By the time of his election to the Commons therefore, Renda had established a local interest. No doubt he also had the support of the new high steward of the borough, the staunchly Tory 2nd Earl of Abingdon (Montagu Venables-Bertie*). In the 1701 Parliament his name appears on a list of Members likely to support the Court over the ‘Great Mortgage’. He was also blacklisted as an opponent of making preparation for war. After securing re-election in November 1701, he was listed with the Tories in Robert Harley’s* analysis of the new House. His name also appeared on a ‘white list’ of those Members who supported the motion on 26 Feb. 1702 vindicating the Commons’ proceedings over the impeachments of William III’s Whig ministers. Returned again in 1702, he voted on 13 Feb. 1703 against agreeing with the Lords’ amendments to the abjuration bill. The following session he was forecast as a supporter by Lord Nottingham (Daniel Finch†) over the Scotch Plot. He was also forecast as doubtful on the Tack in October 1704, but does not appear on Harley’s lobbying list. On most lists he was classed either as voting against the Tack or having been absent, but Parker’s Ephemeris (1713) adds Renda as one of eight Tackers missed off previous lists.

At the general election, Renda’s defeat was a disappointment to the Tory newsletter writer Dyer, whereas Lord Halifax (Charles Montagu*) was correspondingly pleased that ‘a creature of Lord Abingdon’s’ had been laid aside. Shortly after this election there is evidence of a conflict with the corporation over some buildings erected by Renda on land leased from them. Legal proceedings resulted, and in April 1706 Renda’s loan was returned to him. This dispute can only have harmed his interest and he does not appear to have stood in 1708. The death of the Tory Member William Jennens* facilitated his return, however, at a by-election in February 1709. After fighting off a petition in December 1709, he was able to vote against Dr Sacheverell’s impeachment in 1710. Returned again in the 1710 election he was classed as a Tory on the ‘Hanover list’ of that year. His name was to be found on a ‘white list’ of Tory ‘patriots’ opposed to continuing the war and on a list of ‘worthy patriots’ who detected the mismanagements of the previous administration, both in the 1710–11 session. The latter list also noted his membership of the October Club, a fact confirmed by Boyer.
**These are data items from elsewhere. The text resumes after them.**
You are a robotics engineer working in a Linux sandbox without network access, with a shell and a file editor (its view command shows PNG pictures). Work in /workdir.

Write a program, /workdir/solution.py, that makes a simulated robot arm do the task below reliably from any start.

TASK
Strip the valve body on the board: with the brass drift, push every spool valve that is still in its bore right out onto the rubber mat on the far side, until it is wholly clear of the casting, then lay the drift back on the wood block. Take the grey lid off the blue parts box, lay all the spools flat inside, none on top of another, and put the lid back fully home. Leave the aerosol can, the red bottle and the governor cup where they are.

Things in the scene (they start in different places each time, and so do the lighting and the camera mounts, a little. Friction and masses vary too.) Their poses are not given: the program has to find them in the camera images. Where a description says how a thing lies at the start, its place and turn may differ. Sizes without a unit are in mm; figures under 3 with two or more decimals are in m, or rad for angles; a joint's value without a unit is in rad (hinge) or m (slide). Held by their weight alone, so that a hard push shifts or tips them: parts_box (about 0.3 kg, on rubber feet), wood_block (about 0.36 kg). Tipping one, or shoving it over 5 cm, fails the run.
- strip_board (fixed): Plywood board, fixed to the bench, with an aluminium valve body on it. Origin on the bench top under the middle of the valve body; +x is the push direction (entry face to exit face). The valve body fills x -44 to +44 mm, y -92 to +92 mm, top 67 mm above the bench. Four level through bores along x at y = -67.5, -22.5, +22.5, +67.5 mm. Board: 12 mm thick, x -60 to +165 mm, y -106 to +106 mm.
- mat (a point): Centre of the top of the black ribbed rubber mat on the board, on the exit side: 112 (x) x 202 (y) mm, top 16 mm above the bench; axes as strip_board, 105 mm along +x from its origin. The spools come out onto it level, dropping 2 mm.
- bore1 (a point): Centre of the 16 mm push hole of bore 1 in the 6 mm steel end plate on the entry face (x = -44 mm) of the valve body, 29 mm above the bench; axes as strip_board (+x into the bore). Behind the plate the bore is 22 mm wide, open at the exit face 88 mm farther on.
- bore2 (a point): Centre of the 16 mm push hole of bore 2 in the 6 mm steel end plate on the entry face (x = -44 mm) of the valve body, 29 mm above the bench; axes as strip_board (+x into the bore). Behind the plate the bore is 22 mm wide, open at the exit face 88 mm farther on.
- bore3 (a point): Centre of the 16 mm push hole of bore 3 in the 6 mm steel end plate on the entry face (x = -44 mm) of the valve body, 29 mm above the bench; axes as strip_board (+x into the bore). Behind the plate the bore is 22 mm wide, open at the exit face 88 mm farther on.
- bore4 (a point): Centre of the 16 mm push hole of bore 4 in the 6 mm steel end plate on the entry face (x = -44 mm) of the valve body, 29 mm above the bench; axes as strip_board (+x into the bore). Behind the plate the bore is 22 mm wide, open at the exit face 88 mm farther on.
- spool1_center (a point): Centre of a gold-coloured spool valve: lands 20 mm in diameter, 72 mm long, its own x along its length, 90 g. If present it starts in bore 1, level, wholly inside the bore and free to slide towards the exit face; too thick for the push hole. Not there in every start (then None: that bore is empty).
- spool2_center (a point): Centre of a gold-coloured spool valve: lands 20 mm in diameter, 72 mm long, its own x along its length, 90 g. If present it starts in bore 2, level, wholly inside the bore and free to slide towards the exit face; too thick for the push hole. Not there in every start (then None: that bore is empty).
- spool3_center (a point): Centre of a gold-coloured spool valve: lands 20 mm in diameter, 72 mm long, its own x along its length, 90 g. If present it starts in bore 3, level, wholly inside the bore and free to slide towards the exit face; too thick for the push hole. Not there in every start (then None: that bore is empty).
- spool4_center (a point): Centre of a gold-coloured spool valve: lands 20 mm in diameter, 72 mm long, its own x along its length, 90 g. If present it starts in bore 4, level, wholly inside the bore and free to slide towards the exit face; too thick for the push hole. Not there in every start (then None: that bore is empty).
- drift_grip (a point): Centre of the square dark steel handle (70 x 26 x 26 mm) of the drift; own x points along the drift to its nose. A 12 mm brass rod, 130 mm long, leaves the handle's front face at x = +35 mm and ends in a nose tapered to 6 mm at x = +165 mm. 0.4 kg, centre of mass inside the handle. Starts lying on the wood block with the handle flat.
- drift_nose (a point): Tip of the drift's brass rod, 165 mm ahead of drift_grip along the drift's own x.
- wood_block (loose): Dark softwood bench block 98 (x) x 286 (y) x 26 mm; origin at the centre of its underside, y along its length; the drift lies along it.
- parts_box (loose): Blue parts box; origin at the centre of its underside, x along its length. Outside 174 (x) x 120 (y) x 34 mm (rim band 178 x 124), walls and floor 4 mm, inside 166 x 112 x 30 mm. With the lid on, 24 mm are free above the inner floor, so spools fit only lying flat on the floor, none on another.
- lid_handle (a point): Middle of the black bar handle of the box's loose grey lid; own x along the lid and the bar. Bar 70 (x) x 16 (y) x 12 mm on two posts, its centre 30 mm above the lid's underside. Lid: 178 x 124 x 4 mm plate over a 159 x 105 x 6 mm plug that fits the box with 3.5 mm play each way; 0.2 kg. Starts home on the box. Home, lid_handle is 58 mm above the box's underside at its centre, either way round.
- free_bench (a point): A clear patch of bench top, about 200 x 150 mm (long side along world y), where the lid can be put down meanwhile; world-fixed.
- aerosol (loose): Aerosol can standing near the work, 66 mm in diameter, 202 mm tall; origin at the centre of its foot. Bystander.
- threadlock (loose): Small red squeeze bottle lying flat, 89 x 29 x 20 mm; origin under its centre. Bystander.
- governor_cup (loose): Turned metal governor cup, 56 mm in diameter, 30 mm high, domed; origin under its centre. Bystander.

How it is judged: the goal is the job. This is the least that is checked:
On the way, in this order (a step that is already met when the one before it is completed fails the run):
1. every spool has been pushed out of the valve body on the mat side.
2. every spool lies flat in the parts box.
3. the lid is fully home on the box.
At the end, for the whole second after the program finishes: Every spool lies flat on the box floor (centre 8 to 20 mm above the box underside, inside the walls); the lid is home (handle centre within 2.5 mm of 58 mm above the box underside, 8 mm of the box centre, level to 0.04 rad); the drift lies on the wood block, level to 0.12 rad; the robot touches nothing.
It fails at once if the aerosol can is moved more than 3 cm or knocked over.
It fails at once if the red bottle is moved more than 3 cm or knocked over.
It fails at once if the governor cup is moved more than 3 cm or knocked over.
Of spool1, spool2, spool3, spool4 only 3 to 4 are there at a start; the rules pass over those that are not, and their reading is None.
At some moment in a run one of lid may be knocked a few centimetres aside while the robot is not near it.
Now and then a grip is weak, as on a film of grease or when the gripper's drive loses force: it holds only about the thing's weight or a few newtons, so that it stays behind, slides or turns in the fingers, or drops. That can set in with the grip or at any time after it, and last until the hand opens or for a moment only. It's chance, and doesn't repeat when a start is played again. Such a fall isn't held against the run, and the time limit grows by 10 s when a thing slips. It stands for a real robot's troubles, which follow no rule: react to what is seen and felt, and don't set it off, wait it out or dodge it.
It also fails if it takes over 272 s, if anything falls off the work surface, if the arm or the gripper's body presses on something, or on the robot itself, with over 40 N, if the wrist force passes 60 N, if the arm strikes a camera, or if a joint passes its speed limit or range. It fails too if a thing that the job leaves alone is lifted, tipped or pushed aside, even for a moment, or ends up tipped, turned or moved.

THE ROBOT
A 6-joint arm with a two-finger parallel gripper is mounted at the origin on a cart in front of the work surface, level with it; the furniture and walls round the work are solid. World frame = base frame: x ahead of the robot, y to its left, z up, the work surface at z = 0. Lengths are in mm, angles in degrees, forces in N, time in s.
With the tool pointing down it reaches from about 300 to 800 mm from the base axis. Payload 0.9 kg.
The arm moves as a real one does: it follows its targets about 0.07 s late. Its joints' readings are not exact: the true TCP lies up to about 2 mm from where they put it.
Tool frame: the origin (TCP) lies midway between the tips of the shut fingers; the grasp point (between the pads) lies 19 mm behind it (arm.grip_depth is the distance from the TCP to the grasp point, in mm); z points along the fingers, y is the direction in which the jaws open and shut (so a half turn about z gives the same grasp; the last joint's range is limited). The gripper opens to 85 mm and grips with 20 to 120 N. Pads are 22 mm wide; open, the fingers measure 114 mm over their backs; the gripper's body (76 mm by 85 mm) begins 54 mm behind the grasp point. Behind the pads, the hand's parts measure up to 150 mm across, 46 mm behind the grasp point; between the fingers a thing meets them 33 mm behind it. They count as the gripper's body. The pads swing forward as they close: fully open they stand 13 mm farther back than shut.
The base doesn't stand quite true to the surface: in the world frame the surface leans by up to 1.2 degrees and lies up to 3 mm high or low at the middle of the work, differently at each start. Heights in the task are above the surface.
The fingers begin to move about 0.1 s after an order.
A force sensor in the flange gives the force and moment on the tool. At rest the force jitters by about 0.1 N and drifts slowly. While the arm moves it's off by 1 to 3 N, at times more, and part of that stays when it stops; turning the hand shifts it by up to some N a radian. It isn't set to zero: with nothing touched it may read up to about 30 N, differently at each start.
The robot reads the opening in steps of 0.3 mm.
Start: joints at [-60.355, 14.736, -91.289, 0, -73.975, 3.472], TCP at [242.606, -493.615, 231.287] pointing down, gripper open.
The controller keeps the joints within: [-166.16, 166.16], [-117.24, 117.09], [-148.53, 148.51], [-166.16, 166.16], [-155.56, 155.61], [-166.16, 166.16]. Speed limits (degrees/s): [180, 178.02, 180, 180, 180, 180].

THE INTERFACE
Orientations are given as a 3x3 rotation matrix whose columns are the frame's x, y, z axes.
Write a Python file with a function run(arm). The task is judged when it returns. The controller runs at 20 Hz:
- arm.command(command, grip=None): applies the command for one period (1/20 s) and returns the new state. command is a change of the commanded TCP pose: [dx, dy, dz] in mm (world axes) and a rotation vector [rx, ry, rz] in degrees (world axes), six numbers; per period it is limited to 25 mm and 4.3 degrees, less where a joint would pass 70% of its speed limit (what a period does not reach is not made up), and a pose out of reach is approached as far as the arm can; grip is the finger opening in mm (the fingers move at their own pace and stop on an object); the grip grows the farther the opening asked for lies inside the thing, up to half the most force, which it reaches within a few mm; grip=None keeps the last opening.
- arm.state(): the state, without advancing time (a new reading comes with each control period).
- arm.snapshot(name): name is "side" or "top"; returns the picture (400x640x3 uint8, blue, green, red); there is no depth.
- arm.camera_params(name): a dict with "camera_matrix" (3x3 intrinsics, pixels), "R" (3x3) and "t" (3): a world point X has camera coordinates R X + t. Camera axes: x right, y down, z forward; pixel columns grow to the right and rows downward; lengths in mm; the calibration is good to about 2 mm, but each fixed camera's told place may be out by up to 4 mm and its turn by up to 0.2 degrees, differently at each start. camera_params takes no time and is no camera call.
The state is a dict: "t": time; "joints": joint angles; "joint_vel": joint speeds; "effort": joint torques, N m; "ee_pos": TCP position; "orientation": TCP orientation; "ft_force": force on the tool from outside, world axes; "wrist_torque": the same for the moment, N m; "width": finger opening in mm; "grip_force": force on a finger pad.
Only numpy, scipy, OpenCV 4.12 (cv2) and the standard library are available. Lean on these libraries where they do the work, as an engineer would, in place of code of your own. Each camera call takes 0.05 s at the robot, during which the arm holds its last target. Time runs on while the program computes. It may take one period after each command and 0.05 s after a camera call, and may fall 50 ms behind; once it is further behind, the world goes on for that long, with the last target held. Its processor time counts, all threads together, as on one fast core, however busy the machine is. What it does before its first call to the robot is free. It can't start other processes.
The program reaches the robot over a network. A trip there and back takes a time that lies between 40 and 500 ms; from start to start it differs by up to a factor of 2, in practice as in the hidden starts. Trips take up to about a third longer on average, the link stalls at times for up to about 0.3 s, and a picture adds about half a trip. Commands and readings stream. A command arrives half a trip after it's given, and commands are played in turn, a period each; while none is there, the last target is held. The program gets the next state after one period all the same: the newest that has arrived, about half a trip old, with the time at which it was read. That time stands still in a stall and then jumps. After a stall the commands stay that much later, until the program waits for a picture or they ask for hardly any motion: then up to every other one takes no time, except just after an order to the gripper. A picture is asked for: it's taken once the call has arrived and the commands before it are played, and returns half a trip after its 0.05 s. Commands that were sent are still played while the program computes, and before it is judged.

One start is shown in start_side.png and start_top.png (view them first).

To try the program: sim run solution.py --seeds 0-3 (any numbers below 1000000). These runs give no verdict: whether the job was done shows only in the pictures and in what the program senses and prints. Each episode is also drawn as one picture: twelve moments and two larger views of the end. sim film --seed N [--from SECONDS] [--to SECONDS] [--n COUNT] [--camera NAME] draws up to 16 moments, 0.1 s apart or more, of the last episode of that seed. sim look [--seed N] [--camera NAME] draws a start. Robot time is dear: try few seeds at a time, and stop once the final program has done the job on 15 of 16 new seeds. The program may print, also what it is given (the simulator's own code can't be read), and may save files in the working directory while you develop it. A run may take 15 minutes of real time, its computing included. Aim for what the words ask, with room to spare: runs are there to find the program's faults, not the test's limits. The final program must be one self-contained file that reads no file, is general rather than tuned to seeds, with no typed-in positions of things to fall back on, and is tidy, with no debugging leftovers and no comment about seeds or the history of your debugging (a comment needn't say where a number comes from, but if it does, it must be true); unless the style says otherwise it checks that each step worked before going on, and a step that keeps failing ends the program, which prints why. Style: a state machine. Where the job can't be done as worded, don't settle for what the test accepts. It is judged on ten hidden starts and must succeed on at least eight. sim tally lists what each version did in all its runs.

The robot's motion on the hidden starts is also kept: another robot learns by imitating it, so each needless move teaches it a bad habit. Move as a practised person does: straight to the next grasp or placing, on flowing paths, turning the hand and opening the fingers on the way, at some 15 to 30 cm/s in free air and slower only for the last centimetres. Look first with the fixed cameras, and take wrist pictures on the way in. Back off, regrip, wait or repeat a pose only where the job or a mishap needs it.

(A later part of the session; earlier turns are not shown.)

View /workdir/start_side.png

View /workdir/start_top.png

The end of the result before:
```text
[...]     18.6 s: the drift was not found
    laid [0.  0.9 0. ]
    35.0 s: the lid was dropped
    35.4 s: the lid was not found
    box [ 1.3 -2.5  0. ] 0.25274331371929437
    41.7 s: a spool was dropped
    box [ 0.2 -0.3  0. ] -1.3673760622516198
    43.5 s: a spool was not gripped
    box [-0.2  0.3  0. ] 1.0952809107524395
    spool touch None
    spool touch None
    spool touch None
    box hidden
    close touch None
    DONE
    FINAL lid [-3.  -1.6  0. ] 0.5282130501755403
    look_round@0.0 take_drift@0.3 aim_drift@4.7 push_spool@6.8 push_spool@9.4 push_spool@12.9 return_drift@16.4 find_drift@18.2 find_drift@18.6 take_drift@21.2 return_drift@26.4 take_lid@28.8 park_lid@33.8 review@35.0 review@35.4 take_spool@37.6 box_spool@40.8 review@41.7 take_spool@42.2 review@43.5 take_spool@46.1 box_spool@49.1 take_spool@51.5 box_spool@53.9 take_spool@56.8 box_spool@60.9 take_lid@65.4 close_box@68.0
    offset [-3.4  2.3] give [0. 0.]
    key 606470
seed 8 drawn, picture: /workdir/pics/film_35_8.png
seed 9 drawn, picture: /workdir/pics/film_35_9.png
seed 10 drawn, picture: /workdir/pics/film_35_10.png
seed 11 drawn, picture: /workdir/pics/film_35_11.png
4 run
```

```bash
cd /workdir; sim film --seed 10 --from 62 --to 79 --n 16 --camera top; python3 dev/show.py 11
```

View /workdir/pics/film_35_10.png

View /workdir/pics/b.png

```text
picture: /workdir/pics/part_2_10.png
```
In the 1713 session he voted on 18 June for the French commerce bill. Renda probably stood down in favour of his son-in-law Richard Bigg* at the 1713 general election, but was back in the House shortly after the new Parliament sat when Simon Harcourt III*, the other Member for Wallingford, decided to sit for Abingdon, thereby causing a by-election which Renda won.4

Renda stood for Wallingford at the 1715 and 1722 general elections, being defeated on both occasions. He died on 15 Mar. 1723, aged 62. His will dated 1714 left his estate to his granddaughter, Elizabeth Bigg, and ordered a monument to be set up in his memory in the chancel of St. Mary’s, Wallingford. He left a widow, Sarah, who petitioned the crown for a reversion of her husband’s lease of the castle in 1725, which appears to have been given to the Whig MP William Hucks by 1727.5

Ref Volumes: 1690-1715

Author: Stuart Handley


  • 1. Berks. Arch. Jnl. xxxix. 168; IGI, London; Innes Smith, Students of Medicine at Leyden, 141.
  • 2. J. K. Hedges, Hist. Wallingford, ii. 239.
  • 3. Sel. Charters, 229; CSP Col. 1697–8, pp. 125–6; Cal. Treas. Bks. xviii. 319; xx. 118; Newton Corresp. v. 357–8; CJ, xiii. 201; Hedges, i. 151; ii. 239; Berks. RO, Wallingford bor. statute bk. 1648–1766, ff. 187v, 188, 201.
  • 4. Bodl. Rawl. D.863, f. 89; Add. 61458, f. 159; Wallingford bor. statute bk. 1648–1766, ff. 215, 215v; CJ, xvi. 242–5.
  • 5. Hedges, ii. 382; PCC 82 Richmond; Cal. Treas. Bks. and Pprs. 1720–8, pp. 359–60, 365–6.